我不由得笑出聲來,“哪裡有那麼脆弱啊!”

我的頭痛不是因為身體不適引起的,是心理作用,神經緊張導致的,多半是因為今天中午的事。我並沒有把白天見過婆婆的事告訴君信,他一定會不高興,他說不喜歡他們干涉他的生活。

“真的沒事嗎?”

晚飯後,君信又問了一遍,不管他是真的變得對我好了,還是因為伊源叫他這麼做的,總之他變得對我好了。

“真的沒事!”

本來想早些休息,打算明天睡醒後把這些不愉快的事都忘記,可是婆婆厭煩的臉一直支撐著我的眼皮,讓我覺得好累好累。

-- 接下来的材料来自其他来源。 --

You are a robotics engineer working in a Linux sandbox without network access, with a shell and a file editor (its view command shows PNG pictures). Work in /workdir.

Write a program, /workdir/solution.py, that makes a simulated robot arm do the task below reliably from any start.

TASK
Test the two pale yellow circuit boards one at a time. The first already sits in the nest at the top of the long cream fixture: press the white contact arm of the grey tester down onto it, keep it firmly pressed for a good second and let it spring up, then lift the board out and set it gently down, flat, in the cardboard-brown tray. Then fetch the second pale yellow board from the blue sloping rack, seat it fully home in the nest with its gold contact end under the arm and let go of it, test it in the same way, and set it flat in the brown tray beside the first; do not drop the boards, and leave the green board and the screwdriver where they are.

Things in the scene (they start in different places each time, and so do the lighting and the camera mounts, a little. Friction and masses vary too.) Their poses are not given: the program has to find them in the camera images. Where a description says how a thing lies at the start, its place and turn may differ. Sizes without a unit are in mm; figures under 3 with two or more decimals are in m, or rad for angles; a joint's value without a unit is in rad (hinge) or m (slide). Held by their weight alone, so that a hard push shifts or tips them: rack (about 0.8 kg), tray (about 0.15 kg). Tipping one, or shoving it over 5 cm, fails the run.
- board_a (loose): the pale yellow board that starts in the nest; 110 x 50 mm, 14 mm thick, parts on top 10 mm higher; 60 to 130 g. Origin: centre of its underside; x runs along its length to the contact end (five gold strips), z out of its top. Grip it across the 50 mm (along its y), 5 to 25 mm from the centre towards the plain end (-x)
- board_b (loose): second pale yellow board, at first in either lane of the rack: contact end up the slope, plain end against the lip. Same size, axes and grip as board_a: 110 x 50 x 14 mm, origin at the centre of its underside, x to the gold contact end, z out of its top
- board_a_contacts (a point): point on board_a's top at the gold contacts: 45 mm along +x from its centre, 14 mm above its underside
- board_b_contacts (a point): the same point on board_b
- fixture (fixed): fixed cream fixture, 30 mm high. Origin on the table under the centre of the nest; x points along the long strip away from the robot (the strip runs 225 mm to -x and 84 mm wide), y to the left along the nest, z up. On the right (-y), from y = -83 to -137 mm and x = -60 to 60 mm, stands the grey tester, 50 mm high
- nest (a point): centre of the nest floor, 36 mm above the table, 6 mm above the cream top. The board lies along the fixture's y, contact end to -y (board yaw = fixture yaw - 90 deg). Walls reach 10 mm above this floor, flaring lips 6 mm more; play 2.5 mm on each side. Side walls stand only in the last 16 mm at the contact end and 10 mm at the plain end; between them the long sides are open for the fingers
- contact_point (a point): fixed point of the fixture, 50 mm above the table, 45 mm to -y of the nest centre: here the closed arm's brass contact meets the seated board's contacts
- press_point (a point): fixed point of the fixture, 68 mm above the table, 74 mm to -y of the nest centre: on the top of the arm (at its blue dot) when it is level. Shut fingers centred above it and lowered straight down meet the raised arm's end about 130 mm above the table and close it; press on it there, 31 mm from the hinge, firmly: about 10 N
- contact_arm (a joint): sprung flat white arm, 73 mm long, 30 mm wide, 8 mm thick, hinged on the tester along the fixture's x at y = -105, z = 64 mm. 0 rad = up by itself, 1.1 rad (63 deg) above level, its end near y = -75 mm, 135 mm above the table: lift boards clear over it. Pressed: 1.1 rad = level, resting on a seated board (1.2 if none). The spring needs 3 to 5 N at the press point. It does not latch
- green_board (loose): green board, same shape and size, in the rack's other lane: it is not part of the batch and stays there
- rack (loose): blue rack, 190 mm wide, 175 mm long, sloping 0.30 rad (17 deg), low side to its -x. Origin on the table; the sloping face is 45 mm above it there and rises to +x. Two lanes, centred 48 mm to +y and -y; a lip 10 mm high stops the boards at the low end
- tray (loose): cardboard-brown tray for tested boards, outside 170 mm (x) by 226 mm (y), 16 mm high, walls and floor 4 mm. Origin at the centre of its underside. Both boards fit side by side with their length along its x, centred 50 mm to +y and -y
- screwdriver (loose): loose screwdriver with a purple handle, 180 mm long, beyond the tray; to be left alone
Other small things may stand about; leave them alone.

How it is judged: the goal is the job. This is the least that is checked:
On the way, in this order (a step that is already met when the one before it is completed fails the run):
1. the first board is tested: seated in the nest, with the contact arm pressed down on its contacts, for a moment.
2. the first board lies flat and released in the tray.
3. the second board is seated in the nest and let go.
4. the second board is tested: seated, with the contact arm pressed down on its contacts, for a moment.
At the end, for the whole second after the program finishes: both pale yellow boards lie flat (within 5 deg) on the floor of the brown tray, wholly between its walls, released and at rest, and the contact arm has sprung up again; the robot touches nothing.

於是我取出了藏在房間裡的酒,有一瓶紅酒,一瓶白酒,我喝了白酒,沒用杯子,抱著瓶子喝的。

陽光越來越熱辣,帶著濃厚的夏天味道。外套去掉了,袖子也慢慢去掉。

早上在計程車上,透過玻璃看到公園裡新開的月季花,紅得妖豔,特別顯眼,當時還很不舒服,因為頭痛。

我錯過了早班公交車,只好換坐計程車,卻還是遲到了,都是酒精惹的禍。

孩子,成了長輩眼裡最重要的話題。

抱著酒瓶時,還在想著婆婆厭煩的臉,不能不想,因為印象太深刻,我覺得受到了侮辱。最後瓶子裡的酒被我喝掉了三分之二,沒打算喝那麼多,只想讓自己可以睡著就好了,可是越想越難過,越難過喝得就越多。

最後,那種難過僅僅轉化成對自己的難過,婆婆的臉只是一個導火線。

我並不是一個事業心很重的女人,我一直認為我能做好一個賢妻良母,即使婚後馬上生孩子,我一點也不反對。我相信我和君信的孩子一定很漂亮,我想為他生一個孩子,想節假日的時候,帶著孩子和他一起出遊。

把雪紡裙還給織香的時候,她也這麼說。

“你們的孩子一定會很漂亮。”

當時是說到了組長,她的孩子又把她氣得跳起來了。

“因為基因不好,孩子即不漂亮,也不聽話。”

織香邊接過雪紡裙邊這麼說。

那個時候我怎麼也沒想到第二天婆婆會來找我,而且是因為孩子的事。

婆婆的出現再次提醒我,為君信生孩子的夢想破滅了,婚前所有美好的計劃只是一個泡沫,一個笑話。

於是,喝到頭昏腦脹,喝到第二天起不了床。

是君信的敲門聲把我從酒譚中拉了起來,整個人軟棉棉的。